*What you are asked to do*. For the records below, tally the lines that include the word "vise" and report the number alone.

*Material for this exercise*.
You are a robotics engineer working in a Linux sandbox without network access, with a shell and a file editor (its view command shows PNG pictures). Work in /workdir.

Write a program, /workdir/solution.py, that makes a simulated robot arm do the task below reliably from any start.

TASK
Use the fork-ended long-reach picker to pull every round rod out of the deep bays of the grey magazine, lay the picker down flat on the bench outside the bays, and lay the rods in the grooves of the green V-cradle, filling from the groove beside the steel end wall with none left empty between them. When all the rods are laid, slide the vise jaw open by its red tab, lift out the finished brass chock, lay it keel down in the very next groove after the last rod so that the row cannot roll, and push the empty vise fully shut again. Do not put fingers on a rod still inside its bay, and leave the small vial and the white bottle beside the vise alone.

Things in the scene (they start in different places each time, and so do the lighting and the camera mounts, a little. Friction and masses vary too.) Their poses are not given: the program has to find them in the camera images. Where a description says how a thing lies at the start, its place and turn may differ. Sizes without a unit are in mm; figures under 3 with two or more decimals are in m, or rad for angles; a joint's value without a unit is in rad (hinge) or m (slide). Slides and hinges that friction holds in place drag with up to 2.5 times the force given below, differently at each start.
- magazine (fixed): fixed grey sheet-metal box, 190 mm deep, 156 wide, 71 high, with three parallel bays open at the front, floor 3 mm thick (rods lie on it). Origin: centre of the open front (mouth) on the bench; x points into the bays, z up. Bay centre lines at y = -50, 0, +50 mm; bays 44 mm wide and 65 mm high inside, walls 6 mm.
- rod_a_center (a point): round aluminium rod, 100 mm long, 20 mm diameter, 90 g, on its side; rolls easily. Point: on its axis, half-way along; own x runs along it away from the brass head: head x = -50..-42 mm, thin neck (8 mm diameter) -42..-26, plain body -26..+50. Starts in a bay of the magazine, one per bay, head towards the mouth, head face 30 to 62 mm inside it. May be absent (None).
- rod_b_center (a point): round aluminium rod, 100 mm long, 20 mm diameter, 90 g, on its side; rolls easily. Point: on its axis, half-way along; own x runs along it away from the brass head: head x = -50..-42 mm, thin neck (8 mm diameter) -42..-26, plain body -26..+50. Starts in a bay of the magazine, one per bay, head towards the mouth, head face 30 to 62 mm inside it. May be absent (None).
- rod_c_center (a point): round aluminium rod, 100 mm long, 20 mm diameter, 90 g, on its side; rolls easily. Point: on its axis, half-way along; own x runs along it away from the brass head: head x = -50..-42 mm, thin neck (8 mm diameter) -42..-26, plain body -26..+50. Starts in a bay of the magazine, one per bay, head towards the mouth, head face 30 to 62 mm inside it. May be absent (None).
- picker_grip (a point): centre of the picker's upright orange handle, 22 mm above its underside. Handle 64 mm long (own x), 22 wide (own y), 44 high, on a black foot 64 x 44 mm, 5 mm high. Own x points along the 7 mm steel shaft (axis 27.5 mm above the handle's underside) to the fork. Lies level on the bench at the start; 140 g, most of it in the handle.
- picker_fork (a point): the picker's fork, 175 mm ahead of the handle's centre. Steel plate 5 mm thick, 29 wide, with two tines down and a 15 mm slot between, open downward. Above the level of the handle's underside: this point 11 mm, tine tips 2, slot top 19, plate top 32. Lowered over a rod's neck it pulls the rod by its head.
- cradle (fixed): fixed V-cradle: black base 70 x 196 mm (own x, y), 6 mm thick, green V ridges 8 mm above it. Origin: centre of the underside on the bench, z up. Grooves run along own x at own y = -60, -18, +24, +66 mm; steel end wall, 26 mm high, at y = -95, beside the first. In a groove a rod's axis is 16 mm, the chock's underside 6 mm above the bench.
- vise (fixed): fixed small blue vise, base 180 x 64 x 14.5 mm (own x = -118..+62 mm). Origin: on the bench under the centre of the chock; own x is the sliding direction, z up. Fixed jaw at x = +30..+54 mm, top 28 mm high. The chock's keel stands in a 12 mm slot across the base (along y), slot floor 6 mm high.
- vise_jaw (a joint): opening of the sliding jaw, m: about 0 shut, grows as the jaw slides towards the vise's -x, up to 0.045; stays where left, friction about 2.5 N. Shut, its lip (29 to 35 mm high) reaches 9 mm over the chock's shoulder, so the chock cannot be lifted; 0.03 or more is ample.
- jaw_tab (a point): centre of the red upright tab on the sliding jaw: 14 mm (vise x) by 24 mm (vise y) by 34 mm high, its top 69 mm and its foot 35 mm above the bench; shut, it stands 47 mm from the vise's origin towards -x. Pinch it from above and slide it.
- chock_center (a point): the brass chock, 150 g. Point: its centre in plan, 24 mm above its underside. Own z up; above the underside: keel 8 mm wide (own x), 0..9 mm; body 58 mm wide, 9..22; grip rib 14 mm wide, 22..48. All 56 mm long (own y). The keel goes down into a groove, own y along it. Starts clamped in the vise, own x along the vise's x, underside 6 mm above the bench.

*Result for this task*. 5